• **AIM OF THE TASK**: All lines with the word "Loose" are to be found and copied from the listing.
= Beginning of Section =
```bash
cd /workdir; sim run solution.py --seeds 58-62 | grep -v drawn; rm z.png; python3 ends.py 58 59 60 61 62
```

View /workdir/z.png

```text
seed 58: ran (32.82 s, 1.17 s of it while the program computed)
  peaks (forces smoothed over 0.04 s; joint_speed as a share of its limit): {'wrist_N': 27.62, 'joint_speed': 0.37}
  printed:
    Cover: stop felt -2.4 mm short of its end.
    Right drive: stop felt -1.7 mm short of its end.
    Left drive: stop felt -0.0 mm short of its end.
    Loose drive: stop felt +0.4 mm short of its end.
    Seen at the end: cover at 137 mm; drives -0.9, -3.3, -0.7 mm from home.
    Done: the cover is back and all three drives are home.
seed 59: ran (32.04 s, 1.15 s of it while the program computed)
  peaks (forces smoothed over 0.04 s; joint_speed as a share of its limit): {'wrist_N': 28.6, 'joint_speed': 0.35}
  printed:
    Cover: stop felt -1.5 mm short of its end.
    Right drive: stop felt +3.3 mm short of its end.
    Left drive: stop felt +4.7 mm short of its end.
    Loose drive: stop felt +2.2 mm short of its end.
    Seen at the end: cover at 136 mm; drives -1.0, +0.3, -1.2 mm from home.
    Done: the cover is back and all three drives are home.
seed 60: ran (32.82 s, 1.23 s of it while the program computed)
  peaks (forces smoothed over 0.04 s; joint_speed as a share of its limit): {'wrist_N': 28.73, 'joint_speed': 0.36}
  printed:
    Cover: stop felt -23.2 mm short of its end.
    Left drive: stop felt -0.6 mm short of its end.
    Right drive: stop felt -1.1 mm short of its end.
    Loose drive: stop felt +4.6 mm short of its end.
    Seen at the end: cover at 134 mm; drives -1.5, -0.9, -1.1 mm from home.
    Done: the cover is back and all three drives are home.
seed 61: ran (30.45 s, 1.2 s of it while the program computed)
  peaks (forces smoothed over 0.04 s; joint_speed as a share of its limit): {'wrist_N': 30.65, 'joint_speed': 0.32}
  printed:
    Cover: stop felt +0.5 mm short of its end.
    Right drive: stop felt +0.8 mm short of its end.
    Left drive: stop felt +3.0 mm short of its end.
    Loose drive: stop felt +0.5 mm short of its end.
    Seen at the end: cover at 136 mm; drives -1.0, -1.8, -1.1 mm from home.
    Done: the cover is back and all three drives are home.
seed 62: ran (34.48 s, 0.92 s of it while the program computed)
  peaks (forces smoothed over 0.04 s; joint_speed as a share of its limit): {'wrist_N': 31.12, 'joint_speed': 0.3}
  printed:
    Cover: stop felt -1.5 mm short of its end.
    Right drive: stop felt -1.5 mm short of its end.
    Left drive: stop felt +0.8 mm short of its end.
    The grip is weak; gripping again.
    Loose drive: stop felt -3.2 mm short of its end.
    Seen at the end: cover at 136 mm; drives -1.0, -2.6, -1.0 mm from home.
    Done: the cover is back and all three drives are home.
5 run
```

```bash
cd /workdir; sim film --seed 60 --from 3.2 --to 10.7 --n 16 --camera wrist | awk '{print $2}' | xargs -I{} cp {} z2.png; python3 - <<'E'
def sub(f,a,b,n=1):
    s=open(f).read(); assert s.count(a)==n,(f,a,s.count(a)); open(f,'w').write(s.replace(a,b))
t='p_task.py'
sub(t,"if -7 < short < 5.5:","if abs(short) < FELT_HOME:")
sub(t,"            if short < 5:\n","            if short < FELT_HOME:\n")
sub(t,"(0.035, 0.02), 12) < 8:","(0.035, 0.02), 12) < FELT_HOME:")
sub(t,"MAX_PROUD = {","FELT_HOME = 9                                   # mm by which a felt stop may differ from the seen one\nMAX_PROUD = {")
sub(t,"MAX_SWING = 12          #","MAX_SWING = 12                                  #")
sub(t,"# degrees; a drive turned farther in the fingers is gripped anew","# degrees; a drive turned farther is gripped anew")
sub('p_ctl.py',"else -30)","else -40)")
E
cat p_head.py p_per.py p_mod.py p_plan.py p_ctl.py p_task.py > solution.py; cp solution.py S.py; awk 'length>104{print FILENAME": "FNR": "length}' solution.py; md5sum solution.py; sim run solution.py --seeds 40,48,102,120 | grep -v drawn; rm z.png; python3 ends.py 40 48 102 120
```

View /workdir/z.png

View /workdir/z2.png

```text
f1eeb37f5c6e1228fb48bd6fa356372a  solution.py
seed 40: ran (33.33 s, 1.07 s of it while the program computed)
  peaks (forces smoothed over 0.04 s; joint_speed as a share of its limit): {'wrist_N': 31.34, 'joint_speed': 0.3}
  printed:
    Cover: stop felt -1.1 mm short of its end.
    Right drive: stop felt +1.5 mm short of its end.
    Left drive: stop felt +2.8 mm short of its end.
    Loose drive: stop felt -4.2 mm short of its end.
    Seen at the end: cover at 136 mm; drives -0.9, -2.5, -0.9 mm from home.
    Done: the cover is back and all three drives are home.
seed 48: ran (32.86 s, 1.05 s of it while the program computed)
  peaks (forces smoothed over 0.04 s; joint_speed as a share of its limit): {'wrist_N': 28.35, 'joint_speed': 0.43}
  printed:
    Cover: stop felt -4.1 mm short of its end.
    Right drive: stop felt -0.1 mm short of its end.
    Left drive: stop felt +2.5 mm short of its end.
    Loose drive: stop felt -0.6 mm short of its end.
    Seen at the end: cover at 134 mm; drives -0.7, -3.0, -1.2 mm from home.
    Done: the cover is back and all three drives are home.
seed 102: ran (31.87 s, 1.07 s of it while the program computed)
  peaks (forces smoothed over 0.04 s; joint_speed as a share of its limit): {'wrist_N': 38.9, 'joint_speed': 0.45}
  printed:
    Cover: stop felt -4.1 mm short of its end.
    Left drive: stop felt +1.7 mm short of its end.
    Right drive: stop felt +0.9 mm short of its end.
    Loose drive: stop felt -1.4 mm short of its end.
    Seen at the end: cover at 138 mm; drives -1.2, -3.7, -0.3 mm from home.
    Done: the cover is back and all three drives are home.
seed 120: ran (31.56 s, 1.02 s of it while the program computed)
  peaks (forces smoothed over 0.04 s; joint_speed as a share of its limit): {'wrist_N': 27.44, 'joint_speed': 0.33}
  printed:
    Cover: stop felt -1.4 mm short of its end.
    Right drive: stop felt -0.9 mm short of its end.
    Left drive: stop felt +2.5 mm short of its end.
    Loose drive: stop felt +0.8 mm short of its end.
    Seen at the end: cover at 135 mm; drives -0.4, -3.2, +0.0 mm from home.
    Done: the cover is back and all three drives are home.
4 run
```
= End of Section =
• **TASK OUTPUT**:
    Loose drive: stop felt +0.4 mm short of its end.
    Loose drive: stop felt +2.2 mm short of its end.
    Loose drive: stop felt +4.6 mm short of its end.
    Loose drive: stop felt +0.5 mm short of its end.
    Loose drive: stop felt -3.2 mm short of its end.
    Loose drive: stop felt -4.2 mm short of its end.
    Loose drive: stop felt -0.6 mm short of its end.
    Loose drive: stop felt -1.4 mm short of its end.
    Loose drive: stop felt +0.8 mm short of its end.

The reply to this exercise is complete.